= Sail (hieroglyph) =

Egyptian hieroglyph

The ancient Egyptian Sail hieroglyph is Gardiner sign listed no. P5 for the sail of a ship. The hieroglyph shows a hoisted sail, curved because of wind filling it. It is used in Egyptian hieroglyphs as a determinative for words related to wind, air, breath, sailors, (as "nefu"), floods-(of the Nile), etc. Also an ideogram in 'puff', 'wind', Egyptian ṯꜣw.

==Breath, in the Book of the Dead==
Because of the use of the word 'winds', the 'breath' concept became an equally important usage of the sail hieroglyph. The Nile current carried ships downstream-(north), but sometimes prevailing, or advantageous winds allowed upstream travel on the Nile.

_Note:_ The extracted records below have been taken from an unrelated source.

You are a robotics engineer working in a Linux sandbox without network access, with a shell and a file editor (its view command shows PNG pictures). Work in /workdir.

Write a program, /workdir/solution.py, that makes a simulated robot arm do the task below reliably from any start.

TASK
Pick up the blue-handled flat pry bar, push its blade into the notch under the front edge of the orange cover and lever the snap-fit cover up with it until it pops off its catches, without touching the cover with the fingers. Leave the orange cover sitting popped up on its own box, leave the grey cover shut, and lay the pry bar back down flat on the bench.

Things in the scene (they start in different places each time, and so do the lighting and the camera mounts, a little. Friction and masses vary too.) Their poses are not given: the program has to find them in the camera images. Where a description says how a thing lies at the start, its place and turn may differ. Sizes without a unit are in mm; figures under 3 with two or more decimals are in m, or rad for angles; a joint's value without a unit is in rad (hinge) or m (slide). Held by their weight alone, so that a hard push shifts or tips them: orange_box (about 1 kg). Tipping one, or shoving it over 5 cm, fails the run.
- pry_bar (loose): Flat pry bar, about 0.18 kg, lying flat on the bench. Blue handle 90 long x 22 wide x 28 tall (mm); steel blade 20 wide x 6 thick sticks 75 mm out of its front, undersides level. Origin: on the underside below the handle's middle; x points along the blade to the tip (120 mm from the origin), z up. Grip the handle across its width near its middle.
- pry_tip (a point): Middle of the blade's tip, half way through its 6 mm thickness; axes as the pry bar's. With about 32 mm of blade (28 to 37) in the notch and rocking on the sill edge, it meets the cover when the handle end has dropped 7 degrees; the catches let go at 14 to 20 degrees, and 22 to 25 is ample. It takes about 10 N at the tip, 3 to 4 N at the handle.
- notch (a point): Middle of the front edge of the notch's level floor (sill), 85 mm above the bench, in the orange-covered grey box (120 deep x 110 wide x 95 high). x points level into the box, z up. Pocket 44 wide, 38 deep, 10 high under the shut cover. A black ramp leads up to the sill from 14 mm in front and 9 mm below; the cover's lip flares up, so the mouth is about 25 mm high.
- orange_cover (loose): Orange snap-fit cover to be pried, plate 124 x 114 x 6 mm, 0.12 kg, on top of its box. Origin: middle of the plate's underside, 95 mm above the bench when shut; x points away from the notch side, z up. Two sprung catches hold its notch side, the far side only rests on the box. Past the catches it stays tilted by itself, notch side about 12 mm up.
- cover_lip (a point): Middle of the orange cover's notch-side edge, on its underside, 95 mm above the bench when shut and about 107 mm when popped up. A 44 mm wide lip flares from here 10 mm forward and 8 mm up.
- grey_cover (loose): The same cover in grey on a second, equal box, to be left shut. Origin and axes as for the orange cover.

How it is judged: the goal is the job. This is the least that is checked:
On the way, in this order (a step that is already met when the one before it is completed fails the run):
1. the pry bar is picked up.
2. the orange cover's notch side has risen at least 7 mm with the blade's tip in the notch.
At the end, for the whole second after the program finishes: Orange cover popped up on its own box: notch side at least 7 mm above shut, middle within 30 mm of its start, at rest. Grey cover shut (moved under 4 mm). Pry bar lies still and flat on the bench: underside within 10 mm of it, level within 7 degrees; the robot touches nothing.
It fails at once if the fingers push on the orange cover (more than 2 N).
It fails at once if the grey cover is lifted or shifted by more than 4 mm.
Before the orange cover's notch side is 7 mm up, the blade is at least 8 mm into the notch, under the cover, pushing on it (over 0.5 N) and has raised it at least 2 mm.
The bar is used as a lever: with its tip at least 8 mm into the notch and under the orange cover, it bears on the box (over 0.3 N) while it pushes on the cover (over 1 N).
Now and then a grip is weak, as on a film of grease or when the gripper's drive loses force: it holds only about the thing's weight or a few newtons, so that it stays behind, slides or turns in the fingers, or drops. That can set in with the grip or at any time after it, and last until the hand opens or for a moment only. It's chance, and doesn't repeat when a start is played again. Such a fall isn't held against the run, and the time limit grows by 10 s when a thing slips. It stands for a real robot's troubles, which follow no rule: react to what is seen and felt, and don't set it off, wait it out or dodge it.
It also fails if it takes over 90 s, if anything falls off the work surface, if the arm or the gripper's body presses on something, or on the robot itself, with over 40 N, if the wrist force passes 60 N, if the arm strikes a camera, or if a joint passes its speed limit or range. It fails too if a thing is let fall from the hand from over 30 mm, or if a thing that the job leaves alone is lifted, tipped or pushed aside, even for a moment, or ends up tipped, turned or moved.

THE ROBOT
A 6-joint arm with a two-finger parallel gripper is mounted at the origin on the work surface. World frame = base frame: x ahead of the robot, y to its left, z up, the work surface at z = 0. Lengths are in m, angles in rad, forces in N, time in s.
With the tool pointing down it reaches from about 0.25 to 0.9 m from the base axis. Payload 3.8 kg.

A replacement of the sekhem scepter held in the hand in vignettes from the Books of the Dead refers to obtaining life-giving 'breath' in the afterlife. An example is Nakht, (Papyrus of Nakht, 18th-19th Dynasty), holding a large mast-on-a-staff, referring to Spell 38A, for living by air in the realm of the dead. Other stick figured caricature examples show the mast and an ankh in each hand, both signifying a "breath (of) life".

Other spells in the Book of the Dead use the concept of 'breath' in even more storied forms and involving various gods.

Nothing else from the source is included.